Until, after a thousand years of splendor, a millennium of effort, the Old Planets settled back to enjoy a well-earned rest.
And so there was in the spirit of each Die Bolder something of the refugee’s despair, something of the youthful rush of rediscovery, something of the querulous satisfaction of old age; and something too of the insecurity of the epigone. Visitors from the rawer worlds of the League often perceived in them a false humility; but there was nothing false about it. Behind their every triumph lay the suspicion that it had been surpassed in the old Commonwealth of Suns, and that they were at best only second best. It took something of the heart out of everything they did and put something heartfelt into their humility.
It was four days inbound from the coopers to Die Bold itself, during which time the Hound and the Pup agreed not to announce themselves officially, nor even to admit they were traveling together. They did not know that the phantom fleet had been bound here, nor that the fleet would expect pursuit, but until then Greystroke would be a merchant from Krinth named Tol Benlever and Bridget ban would be Julienne Melisond, a lady of the court. And because Hugh would be more convincing as Greystroke’s factotum, Bridget ban took the Fudir to play the role of her manservant. The two swapped ships during the layover on Jewel-of-the-Giantess, a transshipment station orbiting the second gas giant in the outer reaches of Die Bold’s system. There was sufficient bustle and coming-and-going so that no one noticed that some people left in a different ship than brought them. Julienne Melisond stopped for the spectacular view of the double rings that the Jewel provided, while her man, “Kalim,” chatted with the servants and kitchen staff.
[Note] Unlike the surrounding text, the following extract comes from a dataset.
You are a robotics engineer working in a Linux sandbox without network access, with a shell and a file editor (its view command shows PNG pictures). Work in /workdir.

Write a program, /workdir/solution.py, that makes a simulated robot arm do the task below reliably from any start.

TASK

The Krinthian merchant was little seen, as befitted a merchant prince, but his representative, “Ringbao,” was everywhere, discussing trade opportunities and inquiring after recent events with other traders and with Die Bolders outward bound.
That night Bridget ban told Greystroke that she planned to send the Fudir into the Corner of Die Bold once they were down. “Terrans are everywhere,” she said, “and what one knows they all know; but they’d sooner spit than trust an ‘eetee.’”
“An ‘eetee’?” Greystroke asked.
“It’s what they call anyone who is not a Terran.”
Greystroke propped himself on his elbow and ran his hand along her flank. “Do you trust him to come back?” he murmured. “I’d hate to lose him, now that I have him.”
“He wants the Dancer as much as you and I. Beside, I’ve programmed aimshifars into the livery I gave him. If he bolts, we can always find him through the anycloth.”
Greystroke chuckled. “Using a bolt to find a bolt. Droll. Very well, Cu. I cannot deny you.”
Aye, thought Bridget ban sadly, drawing him close. Ye cannae.
Èlfiuji was capital of the Kingdom and the largest city on Die Bold, a soaring metropolis hard by Morrigan’s Ford on the River Brazen. The ford had given the city its original rationale, but had long since faded to irrelevance. Thopters and whirlies now buzzed between the towers and the New Royal Bridge arced across the treacherous currents, indifferent to the age-long absence of royalty.